7. Перенос и контрперенос
7. Перенос и контрперенос
Причина, по которой люди после экстремальной травматизации ищут помощи, часто состоит в желании скорейшего «обезболивания». Со страданием должно быть покончено, его следует забыть. Это касается и родственников пропавших без вести, которые хотят совладать с потерей, а вместе с ней и со своим горем. Невозможность этого создает постоянную травматизацию и лишает клиента надежды. Таким образом, желание найти решение проблемы заставляет обратиться к психотерапии или медицинскому лечению. Пациенту хочется получить такую обезболивающую пилюлю, действие которой продолжалось бы до возвращения пропавших без вести, а потом возобновилась бы совместная жизнь, прерванная насильственным исчезновением. Нужно сделать так, будто страшного события никогда не было – это понятное, но неисполнимое желание всегда владеет человеком в начале психотерапии.

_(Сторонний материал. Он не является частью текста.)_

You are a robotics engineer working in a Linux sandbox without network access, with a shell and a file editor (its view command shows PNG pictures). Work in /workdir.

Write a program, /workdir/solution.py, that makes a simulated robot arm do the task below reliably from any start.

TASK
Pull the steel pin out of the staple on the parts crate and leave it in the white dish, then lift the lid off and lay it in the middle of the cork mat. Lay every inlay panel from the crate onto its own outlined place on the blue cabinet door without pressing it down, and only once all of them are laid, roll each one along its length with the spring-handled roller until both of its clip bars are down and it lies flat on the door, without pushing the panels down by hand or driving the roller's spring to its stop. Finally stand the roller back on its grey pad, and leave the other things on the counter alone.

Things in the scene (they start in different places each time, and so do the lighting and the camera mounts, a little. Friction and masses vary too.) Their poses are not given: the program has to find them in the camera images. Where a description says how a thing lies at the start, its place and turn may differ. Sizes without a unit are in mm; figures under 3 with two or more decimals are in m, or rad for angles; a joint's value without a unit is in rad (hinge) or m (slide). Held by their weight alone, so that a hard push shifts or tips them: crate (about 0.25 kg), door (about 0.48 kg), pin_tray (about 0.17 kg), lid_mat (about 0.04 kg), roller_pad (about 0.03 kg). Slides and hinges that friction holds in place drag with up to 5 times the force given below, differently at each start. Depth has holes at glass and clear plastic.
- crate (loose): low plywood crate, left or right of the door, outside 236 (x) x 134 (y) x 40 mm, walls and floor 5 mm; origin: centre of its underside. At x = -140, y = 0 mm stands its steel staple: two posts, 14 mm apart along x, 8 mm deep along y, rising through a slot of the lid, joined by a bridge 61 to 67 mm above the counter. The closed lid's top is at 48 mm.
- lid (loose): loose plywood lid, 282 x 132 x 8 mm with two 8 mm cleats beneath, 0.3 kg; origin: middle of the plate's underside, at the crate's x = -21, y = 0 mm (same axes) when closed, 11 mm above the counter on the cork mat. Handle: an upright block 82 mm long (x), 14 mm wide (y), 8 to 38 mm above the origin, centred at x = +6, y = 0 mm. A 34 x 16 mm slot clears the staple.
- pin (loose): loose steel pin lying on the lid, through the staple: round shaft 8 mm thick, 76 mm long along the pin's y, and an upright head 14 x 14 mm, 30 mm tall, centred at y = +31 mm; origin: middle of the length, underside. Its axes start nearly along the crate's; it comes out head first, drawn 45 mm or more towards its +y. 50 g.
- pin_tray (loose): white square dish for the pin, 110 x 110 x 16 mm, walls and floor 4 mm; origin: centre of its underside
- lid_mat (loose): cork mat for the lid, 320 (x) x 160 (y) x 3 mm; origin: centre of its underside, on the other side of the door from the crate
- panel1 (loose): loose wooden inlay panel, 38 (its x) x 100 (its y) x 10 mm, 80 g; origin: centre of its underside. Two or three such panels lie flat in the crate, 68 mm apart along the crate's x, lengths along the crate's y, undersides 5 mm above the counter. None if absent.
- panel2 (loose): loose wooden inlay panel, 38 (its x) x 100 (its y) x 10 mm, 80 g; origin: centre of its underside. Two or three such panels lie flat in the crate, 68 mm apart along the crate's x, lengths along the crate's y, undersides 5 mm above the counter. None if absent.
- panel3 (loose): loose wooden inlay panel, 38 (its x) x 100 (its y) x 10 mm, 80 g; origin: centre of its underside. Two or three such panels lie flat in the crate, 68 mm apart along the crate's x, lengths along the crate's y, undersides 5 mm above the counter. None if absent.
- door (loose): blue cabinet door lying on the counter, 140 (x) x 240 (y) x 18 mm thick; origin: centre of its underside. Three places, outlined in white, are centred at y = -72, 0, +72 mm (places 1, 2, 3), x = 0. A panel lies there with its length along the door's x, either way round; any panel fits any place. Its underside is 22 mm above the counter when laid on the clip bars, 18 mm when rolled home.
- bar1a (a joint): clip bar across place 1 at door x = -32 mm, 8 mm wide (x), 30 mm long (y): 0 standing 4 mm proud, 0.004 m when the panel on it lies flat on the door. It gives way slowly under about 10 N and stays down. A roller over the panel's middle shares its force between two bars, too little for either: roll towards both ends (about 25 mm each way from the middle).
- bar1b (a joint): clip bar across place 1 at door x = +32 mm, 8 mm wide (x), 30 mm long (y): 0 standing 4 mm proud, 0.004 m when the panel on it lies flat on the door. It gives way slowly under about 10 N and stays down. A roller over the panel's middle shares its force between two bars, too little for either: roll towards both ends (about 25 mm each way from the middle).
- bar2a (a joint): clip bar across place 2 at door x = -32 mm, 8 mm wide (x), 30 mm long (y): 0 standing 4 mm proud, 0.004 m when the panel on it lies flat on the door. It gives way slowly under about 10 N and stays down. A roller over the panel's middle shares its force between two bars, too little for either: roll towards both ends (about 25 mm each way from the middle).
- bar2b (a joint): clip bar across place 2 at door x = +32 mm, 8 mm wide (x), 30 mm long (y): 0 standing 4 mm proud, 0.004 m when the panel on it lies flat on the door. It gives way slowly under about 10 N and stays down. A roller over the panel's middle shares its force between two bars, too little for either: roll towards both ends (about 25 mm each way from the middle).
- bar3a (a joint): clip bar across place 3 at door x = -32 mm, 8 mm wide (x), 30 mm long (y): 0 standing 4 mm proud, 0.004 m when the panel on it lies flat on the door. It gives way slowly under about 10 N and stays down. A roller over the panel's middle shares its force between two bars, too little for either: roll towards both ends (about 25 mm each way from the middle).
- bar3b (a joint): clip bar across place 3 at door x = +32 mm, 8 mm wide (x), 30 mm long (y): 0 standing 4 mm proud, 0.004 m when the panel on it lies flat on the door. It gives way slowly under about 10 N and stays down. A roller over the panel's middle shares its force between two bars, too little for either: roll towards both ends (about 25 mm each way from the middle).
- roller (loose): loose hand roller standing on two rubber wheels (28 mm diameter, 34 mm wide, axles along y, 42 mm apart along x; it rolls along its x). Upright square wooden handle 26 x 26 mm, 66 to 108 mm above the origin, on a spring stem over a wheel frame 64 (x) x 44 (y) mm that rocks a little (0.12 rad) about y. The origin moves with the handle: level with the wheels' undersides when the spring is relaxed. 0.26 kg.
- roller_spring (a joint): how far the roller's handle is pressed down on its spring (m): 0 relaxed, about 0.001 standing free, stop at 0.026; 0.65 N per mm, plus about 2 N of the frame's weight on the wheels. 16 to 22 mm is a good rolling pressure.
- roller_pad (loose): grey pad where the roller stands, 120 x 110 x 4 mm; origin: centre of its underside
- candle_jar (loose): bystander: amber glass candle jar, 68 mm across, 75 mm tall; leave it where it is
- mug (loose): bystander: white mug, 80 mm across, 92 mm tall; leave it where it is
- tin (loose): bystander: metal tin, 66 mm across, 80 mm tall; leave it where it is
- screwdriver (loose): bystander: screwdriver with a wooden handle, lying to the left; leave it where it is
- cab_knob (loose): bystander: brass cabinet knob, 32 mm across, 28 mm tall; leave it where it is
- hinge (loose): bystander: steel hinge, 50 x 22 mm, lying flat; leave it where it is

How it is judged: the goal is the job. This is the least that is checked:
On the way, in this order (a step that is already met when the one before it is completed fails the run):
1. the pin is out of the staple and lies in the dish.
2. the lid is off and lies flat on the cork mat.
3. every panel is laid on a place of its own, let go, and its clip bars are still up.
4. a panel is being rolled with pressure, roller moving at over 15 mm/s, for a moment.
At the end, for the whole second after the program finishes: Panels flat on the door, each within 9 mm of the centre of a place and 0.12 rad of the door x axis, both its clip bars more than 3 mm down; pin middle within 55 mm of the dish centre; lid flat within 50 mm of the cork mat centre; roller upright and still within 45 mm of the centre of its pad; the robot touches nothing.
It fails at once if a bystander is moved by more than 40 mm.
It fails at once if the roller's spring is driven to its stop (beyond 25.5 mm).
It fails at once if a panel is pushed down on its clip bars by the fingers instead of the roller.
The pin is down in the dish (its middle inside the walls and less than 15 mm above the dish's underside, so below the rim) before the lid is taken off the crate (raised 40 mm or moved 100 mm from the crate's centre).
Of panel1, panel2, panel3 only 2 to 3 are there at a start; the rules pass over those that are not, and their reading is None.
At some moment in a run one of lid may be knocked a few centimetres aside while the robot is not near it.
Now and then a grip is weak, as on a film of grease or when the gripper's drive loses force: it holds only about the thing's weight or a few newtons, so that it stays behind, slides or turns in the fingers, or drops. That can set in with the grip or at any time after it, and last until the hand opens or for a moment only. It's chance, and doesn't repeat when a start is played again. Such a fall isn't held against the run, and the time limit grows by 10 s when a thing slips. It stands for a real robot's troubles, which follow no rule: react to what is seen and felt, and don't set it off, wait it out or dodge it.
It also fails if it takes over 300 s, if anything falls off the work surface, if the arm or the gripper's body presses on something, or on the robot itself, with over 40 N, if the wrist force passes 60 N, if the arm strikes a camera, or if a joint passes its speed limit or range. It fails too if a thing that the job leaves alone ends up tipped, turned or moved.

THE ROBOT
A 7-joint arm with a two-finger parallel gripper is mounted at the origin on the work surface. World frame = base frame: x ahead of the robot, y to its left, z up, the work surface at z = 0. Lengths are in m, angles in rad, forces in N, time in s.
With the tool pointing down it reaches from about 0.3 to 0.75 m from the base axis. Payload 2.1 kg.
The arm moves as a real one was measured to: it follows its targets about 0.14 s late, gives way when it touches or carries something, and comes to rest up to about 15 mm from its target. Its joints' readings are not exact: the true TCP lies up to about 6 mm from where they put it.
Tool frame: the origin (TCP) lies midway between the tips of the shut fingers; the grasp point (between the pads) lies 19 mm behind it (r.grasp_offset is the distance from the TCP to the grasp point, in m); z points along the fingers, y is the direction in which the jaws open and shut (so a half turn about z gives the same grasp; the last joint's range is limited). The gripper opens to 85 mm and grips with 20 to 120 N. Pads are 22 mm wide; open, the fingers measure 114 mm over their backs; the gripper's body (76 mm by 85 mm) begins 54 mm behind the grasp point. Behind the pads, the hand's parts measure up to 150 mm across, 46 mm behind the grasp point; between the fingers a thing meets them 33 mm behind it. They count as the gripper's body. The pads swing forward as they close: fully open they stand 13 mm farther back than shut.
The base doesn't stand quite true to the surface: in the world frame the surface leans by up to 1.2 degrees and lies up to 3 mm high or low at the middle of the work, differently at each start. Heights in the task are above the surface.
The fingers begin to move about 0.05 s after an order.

Давид Беккер описывает свой опыт работы с сильно травматизированными людьми и их ожидания от психотерапии: когда все они хотят вернуться в счастливое прошлое, забыв произошедшее с ними:
«У всех экстремально травматизированных только одно желание: забыть все ужасные события и снова стать здоровыми и невредимыми»
(Becker, 1992, с. 261).
Разрешить противоречие между желанием как можно быстрее все забыть и необходимостью принять и преодолеть перенесенную травму – задача психотерапевта. Но при этом психотерапия снова и снова наталкивается на границы своих возможностей.
Как справедливо замечает Беккер:
«Процесс психологического восстановления часто недооценивается и понимается как буквальное возвращение в первоначальное состояние без следов перелома. Только если разрушения признаются и их масштаб оценивается верно, становится понятно, что восстановление – это нечто большее, нежели просто выздоровление»
(Becker, 1992, с. 260).
Именно в ситуации беспомощности и осложненной из-за неизвестности скорби по потерянным близким необходимо внимательно следить за реакциями переноса у клиентов и контрпереноса у психотерапевтов. Натан Дурст указывает на то, что мы часто задаем себе вопросы о возможностях клиентов, не оценивая при этом своих собственных возможностей как психотерапевтов.
«Слишком часто психотерапевты задаются вопросом, достаточно ли у выжившего человека внутренней силы, чтобы предпринять это тяжелое путешествие в прошлое. Вместо этого нам нужно спросить самих себя, достаточно ли мы сильны как психотерапевты, чтобы вынести наше собственное столкновение со смертью»
(Durst, 1999, с. 111).
Поводом для моего обращения к этой теме была моя форма контрпереноса в психотерапевтической работе с близкими пропавших без вести. Исчезновение человека приводит к беспомощности и положению полного неведения. Но и я – эксперт со специальным образованием, призванный помогать своим клиентам, – знаю не больше, чем они. Я разделяю это незнание с теми, кто приходит ко мне за помощью. Если, благодаря знанию теории и практическому опыту, я имею представление о целях и процессах работы с психотравмой, а также о консультировании процессов скорби по умершим, то в случаях исчезновения человека, я знаю не больше, чем пострадавший. Это ставит меня как психотерапевта в неприятную ситуацию растерянности – я не ощущаю под ногами твердой почвы знаний и опыта.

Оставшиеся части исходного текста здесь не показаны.